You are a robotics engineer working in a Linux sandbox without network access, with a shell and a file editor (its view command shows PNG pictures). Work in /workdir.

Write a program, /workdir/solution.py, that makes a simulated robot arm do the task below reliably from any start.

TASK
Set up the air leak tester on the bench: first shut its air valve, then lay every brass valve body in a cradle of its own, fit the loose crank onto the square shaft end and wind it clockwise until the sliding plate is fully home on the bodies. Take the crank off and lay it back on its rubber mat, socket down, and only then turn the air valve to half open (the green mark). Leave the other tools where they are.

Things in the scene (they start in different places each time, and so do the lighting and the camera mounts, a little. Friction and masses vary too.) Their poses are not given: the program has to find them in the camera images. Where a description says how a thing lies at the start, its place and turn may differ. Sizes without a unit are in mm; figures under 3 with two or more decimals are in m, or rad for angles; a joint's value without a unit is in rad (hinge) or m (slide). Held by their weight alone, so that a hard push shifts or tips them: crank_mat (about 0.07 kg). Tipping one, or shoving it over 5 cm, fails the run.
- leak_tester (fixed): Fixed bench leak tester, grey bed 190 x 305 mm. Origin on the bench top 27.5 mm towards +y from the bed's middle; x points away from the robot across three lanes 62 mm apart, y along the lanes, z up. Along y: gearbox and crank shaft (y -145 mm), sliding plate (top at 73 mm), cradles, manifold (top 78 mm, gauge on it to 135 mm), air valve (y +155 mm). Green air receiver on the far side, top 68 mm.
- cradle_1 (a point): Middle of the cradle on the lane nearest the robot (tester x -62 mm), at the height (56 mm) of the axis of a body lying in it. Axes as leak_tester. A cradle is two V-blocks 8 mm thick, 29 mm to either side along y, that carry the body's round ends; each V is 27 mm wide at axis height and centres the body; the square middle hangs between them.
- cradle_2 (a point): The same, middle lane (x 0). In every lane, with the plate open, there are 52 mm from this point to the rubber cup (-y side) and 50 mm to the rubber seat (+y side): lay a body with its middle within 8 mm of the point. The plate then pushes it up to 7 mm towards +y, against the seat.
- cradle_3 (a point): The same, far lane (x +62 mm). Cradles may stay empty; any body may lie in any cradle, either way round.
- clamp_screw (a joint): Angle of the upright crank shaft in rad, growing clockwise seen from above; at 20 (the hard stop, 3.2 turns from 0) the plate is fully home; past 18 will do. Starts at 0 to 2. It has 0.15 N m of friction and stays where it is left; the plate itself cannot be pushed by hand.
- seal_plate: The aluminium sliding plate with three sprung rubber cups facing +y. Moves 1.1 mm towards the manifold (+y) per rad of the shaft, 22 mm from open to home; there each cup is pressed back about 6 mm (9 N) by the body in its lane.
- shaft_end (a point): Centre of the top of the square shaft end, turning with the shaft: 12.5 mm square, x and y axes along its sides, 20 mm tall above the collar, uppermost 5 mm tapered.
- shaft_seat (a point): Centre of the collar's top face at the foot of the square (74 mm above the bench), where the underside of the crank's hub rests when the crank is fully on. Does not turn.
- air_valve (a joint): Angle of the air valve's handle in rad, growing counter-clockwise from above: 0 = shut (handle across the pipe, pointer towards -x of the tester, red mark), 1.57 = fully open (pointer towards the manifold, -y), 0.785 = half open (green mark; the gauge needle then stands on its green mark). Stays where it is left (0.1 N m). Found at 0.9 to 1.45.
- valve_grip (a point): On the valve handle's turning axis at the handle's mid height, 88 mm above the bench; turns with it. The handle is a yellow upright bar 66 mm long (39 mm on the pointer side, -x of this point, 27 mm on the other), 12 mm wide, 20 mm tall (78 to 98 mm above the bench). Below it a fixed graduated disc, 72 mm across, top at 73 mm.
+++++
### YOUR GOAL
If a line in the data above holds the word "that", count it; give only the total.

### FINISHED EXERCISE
3